How an Experienced Business Owner Divorce Lawyer Can Help
Divorce is rarely a pleasant process, but for the owners of one or more businesses, it can spell disaster. Some married couples who own a business together manage to be successful in both ventures, but in cases where the marriage deteriorates, and the ownership of the business becomes an asset to be divided in divorce, the divorce process can become extremely complicated and expensive, particularly if the case goes to trial. Selling or dividing a business is no easy undertaking, and the divorce process in Los Angeles can be extremely disruptive for business owners, especially when it comes to determining the value of the business and ensuring that it is split up fairly.
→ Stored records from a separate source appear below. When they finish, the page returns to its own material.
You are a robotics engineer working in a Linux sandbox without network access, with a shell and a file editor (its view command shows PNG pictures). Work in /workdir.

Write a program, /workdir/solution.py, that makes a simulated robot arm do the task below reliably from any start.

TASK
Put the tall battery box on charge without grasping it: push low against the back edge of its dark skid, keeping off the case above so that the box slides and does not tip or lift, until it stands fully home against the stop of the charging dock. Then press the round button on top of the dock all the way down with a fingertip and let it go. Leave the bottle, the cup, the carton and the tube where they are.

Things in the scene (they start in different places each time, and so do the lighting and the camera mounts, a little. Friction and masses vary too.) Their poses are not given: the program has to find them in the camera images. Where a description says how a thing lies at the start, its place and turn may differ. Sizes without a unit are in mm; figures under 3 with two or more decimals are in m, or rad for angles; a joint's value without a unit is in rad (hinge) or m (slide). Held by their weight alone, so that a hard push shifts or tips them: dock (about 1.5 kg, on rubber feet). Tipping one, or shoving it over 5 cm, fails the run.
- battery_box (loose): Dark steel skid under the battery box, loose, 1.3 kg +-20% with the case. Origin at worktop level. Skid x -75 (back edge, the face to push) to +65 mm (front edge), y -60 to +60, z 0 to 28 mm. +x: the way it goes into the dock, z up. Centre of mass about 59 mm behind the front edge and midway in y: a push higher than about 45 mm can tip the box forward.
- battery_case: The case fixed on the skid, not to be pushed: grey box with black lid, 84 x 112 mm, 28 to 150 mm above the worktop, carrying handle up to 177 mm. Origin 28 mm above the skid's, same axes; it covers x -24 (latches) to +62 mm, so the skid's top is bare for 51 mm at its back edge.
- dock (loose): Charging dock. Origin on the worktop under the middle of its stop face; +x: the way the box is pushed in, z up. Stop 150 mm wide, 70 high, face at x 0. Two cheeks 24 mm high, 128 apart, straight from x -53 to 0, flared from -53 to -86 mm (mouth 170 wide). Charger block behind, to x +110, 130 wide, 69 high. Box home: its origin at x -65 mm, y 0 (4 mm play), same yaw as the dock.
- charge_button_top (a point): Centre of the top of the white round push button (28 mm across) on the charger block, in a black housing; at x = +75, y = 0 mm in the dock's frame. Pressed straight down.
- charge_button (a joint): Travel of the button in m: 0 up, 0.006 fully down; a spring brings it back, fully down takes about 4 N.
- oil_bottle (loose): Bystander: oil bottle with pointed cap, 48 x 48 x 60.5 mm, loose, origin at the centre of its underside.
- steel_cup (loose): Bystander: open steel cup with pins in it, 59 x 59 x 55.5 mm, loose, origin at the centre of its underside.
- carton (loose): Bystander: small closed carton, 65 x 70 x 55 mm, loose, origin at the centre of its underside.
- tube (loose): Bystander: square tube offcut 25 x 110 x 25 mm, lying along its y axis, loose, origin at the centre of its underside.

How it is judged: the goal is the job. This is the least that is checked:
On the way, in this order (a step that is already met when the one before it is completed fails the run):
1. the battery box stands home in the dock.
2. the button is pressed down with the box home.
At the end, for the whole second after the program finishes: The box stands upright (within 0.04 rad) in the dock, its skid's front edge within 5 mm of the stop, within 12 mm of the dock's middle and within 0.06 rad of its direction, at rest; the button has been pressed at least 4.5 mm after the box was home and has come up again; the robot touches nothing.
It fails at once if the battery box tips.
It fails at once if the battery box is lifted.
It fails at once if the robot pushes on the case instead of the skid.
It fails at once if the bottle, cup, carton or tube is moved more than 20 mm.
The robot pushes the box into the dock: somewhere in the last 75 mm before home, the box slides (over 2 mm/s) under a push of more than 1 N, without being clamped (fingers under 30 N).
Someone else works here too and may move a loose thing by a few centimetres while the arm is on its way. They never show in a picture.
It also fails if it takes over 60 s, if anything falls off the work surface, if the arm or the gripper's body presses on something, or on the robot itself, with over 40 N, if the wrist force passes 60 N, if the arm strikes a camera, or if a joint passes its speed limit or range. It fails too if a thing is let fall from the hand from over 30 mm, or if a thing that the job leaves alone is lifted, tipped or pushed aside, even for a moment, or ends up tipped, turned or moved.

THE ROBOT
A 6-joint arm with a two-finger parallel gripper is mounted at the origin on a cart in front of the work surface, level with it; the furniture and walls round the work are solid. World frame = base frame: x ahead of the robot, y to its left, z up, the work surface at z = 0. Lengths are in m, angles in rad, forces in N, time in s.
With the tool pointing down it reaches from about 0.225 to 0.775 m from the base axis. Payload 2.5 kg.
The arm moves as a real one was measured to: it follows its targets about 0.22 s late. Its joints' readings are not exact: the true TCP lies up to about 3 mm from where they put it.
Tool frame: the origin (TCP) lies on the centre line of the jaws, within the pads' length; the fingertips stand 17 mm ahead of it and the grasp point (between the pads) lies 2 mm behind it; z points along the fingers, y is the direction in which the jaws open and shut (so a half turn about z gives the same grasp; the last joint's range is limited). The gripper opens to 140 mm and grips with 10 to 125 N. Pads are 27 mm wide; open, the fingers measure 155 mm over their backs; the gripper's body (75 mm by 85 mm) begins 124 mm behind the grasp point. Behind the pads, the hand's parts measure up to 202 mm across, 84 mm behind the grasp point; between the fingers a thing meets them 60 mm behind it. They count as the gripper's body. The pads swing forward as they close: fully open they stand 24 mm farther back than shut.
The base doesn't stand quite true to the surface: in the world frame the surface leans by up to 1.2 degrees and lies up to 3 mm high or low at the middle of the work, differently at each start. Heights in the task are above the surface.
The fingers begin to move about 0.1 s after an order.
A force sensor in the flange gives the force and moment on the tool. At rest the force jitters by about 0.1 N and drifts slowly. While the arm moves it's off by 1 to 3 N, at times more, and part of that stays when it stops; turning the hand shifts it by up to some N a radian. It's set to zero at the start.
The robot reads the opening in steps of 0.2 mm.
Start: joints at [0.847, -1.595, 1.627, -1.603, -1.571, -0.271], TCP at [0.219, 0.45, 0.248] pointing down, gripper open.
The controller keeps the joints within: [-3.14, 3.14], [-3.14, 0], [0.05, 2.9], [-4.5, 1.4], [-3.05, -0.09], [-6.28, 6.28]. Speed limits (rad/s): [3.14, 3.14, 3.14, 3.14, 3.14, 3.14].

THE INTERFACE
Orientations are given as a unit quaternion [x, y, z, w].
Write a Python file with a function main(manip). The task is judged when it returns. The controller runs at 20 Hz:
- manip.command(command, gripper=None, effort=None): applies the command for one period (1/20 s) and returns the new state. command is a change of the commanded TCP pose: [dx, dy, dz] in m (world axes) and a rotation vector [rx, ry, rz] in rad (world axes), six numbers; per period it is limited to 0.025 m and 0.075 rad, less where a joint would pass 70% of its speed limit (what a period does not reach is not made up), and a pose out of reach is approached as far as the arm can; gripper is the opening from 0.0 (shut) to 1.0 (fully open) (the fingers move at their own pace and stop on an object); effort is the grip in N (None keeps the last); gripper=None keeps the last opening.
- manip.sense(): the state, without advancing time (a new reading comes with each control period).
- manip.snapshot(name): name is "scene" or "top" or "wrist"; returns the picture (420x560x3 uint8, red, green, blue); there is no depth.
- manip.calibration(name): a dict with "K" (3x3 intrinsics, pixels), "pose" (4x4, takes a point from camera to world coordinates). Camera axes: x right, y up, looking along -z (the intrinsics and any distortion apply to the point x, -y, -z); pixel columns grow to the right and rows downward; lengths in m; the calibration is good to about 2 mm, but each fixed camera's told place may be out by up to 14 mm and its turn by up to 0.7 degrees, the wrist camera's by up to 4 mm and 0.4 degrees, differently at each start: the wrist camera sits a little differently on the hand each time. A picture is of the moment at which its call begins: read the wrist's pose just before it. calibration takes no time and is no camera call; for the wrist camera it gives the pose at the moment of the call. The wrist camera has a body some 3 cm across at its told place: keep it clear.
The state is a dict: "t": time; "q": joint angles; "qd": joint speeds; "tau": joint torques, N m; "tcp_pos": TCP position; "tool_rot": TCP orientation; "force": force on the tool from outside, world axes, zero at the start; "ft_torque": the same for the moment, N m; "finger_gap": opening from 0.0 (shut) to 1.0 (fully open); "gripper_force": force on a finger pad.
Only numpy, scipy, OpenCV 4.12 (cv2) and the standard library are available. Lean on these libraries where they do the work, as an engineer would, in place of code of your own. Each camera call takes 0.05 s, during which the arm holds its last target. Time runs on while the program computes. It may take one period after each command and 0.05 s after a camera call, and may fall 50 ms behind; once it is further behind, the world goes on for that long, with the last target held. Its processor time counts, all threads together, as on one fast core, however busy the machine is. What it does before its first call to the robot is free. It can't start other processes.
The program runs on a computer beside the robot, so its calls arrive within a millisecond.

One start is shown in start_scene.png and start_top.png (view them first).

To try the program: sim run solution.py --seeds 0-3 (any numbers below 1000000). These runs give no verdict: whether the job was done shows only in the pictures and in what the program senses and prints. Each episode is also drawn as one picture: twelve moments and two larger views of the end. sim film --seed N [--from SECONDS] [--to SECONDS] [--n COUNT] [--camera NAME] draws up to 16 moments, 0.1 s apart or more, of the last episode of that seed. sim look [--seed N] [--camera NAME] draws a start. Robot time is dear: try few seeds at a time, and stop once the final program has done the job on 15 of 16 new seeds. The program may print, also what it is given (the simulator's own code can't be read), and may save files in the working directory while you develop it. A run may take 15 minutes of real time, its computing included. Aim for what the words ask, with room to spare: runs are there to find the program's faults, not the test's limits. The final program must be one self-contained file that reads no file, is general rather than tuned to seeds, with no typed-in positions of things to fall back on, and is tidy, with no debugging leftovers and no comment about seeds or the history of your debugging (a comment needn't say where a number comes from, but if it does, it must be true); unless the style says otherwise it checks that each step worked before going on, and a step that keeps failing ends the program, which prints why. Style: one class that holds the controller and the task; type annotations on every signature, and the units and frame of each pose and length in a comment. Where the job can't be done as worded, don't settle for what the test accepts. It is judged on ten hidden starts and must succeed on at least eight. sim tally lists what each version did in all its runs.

There are also situations in which one spouse may wish to challenge a prenuptial agreement in court. If, for instance, you signed away your right to the business before getting married, but then during the marriage played an important role in the operation of the business, you may have grounds to challenge the agreement in court, in which case having a Los Angeles divorce attorney on your side can significantly improve your chances of achieving a favorable outcome. Our attorneys at Divorce Lawyers Los Angeles understand that no two marriages or divorces are the same, especially when business ownership is a factor in the divorce proceedings, and we can offer legal representation as unique as your personal and professional relationship.